Ao acompanhar estrelas variáveis Cefeidas e supernovas do Tipo Ia, o telescópio determinou com precisão a taxa de expansão do Universo. Também ajudou a pôr em evidência a energia escura, uma descoberta que viria a ser distinguida com o Prémio Nobel da Física de 2011.

O Hubble forneceu ainda as primeiras medições de atmosferas de exoplanetas e mostrou que buracos negros supermassivos se escondem nos núcleos da maioria das grandes galáxias.

O alcance destes resultados impulsionou uma vaga de observatórios de nova geração, incluindo o Telescópio Espacial James Webb, optimizado para o infravermelho.

A engenharia que tornou o Hubble imparável

Uma parte decisiva do sucesso do Hubble vem do facto de ter sido concebido como uma nave espacial passível de manutenção.

Entre 1993 e 2009, cinco equipas de vaivém espacial encontraram-se com o telescópio, que pesa 24,000-pound (cerca de 10 900 kg), para substituir giroscópios, baterias e instrumentos científicos. Estas paragens técnicas “cósmicas” transformaram o Hubble numa máquina de trabalho ágil, sempre a ser aperfeiçoada.

“O facto de ainda estar a operar hoje é prova do valor dos nossos observatórios emblemáticos e oferece lições críticas para o Habitable Worlds Observatory, que planeamos que seja reparável no espírito do Hubble”, salientou Domagal-Goldman.

Embora a última missão do vaivém, em 2009, tenha deixado o Hubble em excelente estado, ao longo da última década os engenheiros desenvolveram correções de software inovadoras.

Criaram também técnicas de diagnóstico e resolução de problemas à distância, para contornar o desgaste natural do hardware.

Assim, o Telescópio Hubble continua totalmente operacional. Em parceria com o Webb, estuda atmosferas de exoplanetas e cartografa a formação de enxames de galáxias distantes.

Um ícone cultural

Para lá do prestígio científico, o Hubble conquistou a imaginação do público. As suas imagens - Pilares da Criação, a Nebulosa da Águia, a Cabeça de Cavalo, a Galáxia do Sombrero - enfeitam salas de aula, inspiram artistas e dominam documentários.

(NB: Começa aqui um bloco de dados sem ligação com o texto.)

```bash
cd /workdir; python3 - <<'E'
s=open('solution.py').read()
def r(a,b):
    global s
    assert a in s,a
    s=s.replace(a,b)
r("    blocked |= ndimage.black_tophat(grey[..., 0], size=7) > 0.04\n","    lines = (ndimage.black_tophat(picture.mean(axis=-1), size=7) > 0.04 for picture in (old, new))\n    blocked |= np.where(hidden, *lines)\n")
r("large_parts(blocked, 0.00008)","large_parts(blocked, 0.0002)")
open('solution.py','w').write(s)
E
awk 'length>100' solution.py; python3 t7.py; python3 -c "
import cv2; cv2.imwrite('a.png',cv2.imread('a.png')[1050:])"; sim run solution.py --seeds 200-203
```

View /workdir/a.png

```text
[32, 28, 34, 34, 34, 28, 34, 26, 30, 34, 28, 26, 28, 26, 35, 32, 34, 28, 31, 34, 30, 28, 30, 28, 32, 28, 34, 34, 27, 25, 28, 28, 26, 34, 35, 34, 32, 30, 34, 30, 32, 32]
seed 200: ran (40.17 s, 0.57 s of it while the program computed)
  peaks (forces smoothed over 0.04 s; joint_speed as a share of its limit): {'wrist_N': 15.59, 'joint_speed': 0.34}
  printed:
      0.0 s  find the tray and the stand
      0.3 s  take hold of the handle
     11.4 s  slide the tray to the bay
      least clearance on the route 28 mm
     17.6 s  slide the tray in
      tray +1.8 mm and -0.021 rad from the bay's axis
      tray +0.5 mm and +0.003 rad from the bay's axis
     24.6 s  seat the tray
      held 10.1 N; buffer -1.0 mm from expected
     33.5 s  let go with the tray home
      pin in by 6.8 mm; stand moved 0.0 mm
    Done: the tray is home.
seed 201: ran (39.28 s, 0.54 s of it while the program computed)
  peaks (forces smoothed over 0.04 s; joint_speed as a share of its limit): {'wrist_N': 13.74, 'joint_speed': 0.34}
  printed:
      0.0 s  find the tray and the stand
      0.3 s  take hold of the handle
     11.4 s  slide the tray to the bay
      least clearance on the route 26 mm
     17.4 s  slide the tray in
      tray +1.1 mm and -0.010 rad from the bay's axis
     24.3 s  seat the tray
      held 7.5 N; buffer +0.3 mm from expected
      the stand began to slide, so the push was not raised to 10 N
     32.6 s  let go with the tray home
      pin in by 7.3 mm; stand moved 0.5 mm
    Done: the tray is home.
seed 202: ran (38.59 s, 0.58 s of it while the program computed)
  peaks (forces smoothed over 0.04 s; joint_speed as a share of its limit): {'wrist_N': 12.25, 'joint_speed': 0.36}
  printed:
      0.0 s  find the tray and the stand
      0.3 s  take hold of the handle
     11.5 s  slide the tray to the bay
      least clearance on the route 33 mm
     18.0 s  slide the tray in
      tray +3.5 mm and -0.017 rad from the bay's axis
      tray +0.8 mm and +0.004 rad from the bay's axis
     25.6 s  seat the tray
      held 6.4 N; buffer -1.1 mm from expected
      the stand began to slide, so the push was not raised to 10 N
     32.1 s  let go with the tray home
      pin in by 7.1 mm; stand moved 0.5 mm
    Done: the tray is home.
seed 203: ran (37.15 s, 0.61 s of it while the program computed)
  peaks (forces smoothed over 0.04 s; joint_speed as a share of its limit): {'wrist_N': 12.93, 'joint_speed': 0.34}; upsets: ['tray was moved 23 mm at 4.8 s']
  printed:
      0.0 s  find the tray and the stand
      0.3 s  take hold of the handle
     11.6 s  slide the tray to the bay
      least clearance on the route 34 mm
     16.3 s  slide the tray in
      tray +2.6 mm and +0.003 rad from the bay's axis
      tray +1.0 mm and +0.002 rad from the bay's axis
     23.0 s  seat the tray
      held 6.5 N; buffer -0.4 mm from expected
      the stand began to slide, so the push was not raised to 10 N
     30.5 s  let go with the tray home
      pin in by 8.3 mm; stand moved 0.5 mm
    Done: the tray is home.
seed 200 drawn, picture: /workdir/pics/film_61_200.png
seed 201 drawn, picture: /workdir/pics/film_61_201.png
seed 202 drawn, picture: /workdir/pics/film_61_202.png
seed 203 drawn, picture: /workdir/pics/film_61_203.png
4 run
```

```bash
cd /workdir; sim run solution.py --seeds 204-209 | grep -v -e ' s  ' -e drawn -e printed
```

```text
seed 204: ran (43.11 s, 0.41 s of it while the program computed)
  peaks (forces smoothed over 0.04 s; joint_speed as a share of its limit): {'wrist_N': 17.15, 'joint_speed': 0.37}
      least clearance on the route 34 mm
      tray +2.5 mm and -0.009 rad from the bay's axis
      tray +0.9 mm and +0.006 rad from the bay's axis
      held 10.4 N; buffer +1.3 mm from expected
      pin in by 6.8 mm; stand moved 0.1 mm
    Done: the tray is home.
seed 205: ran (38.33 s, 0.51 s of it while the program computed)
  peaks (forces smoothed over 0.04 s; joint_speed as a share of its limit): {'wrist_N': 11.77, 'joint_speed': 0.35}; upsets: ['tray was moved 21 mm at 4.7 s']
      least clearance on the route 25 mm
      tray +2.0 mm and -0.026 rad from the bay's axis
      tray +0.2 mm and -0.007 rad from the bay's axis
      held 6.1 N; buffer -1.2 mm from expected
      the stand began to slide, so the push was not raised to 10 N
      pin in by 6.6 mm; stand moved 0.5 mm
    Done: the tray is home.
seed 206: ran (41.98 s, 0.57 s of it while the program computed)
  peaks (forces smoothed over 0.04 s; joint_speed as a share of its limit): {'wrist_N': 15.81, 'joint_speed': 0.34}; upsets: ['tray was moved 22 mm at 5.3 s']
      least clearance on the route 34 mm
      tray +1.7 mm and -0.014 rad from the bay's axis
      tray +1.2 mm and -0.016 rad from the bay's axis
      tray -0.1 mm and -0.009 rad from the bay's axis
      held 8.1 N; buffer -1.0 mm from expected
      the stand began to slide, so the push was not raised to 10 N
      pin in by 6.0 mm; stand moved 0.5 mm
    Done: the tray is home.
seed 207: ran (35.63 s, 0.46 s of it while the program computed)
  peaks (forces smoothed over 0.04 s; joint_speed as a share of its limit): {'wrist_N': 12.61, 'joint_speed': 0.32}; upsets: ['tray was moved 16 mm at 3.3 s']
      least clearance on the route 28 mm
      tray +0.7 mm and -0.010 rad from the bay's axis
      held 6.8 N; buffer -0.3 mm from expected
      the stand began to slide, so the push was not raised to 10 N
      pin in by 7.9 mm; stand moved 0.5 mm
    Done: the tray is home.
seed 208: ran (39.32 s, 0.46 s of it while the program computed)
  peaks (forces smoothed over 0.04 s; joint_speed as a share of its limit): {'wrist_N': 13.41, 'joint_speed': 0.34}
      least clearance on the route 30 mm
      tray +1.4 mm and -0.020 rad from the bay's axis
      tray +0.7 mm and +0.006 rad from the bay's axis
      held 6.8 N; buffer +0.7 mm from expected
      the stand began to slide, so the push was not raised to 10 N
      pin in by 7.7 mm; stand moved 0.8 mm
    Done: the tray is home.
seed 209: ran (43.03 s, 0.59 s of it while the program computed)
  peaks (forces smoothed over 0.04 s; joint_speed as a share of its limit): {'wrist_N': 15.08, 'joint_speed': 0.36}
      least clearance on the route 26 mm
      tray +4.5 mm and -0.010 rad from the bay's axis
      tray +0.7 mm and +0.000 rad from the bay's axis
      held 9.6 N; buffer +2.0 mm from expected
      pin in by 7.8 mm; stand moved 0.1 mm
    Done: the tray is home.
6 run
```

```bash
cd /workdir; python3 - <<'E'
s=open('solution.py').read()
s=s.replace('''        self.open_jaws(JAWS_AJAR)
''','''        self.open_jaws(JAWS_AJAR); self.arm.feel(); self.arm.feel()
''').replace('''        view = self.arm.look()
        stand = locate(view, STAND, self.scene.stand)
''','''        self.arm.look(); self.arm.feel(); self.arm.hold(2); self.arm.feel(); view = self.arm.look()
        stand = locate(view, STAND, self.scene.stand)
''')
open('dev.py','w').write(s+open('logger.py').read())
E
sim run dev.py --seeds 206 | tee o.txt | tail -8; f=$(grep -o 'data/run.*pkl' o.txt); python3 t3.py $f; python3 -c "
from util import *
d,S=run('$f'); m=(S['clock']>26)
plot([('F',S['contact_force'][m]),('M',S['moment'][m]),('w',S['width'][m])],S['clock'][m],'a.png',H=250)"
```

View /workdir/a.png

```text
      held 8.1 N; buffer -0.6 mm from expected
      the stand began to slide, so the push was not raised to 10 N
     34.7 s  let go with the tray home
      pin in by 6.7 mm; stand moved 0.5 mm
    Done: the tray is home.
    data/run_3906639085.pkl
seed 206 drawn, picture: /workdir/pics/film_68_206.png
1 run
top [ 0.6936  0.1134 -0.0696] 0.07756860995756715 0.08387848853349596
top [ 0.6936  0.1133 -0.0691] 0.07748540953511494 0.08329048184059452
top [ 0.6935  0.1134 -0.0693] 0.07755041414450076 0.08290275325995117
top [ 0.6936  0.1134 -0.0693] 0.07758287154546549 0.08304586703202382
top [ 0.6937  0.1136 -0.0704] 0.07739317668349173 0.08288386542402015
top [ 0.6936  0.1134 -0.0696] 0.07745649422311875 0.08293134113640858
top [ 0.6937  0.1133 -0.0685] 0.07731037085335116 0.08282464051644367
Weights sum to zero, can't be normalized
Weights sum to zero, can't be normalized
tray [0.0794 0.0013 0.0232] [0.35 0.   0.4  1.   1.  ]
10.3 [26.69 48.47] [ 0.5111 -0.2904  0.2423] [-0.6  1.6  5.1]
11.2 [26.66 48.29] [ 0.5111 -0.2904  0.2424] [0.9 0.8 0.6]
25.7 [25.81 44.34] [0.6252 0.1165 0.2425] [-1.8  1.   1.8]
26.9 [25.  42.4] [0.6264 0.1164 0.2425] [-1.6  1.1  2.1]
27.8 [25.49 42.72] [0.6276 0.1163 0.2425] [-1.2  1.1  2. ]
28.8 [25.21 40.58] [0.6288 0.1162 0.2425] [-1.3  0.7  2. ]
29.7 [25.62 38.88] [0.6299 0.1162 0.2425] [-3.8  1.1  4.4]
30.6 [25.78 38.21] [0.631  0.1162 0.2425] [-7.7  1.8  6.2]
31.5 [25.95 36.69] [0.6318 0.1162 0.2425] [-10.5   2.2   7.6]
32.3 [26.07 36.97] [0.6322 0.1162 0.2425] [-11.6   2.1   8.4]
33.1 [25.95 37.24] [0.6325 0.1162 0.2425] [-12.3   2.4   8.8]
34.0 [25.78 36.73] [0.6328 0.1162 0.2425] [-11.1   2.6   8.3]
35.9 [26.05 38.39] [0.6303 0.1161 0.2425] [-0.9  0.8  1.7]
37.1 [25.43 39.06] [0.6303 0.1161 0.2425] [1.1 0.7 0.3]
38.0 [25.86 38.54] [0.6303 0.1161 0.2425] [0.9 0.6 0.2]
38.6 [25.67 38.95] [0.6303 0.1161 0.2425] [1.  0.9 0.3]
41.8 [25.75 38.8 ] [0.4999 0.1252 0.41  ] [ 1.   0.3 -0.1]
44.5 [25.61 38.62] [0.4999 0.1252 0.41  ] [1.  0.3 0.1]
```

A produção visual do Hubble torna a astrofísica mais acessível, convertendo dados aparentemente herméticos em paisagens vibrantes que transmitem beleza e escala.

O sucesso do telescópio provou que a exploração do espaço profundo não é apenas para cientistas, mas para todos os que levantam os olhos e se maravilham.

Novo telescópio construído com as lições do Hubble

Um dia, a “tocha” do Hubble passará para o Habitable Worlds Observatory (HWO), o sucessor proposto pela NASA para a década de 2040.

Com um espelho muito maior do que o do Hubble e capacidades nas bandas do ultravioleta e do visível, o HWO pretende ser até 100 vezes mais sensível à luz das estrelas.

Um dos objetivos centrais da missão é encontrar planetas do tamanho da Terra em zonas habitáveis e detetar possíveis sinais de vida nas suas atmosferas.

Os engenheiros planeiam que o HWO seja passível de manutenção, aplicando diretamente as lições aprendidas em três décadas a manter o Hubble operacional e em plena forma.

O legado do Hubble continua a crescer

Por agora, o Hubble continua a sua viagem pioneira, em órbita da Terra a cada 97 minutos, a uma altitude de cerca de 330 milhas (aproximadamente 530 km).

Todos os dias, varre o espaço, acrescentando novos dados ao seu arquivo colossal e oferecendo à humanidade novas perspetivas sobre o nascimento de estrelas, colisões de galáxias e meteorologia planetária.

Do início atribulado ao estatuto de estrela que tem hoje, a trajetória de 35 anos do Hubble é um retrato de engenho, perseverança e curiosidade - precisamente as qualidades que alimentam todas as grandes explorações.

A mais recente divulgação de imagens da NASA é, ao mesmo tempo, um cartão de aniversário e um aviso: algures lá em cima, um Telescópio Hubble envelhecido mas ágil continua a abrir essa “nova janela para o universo”, convidando-nos a espreitar e a sonhar.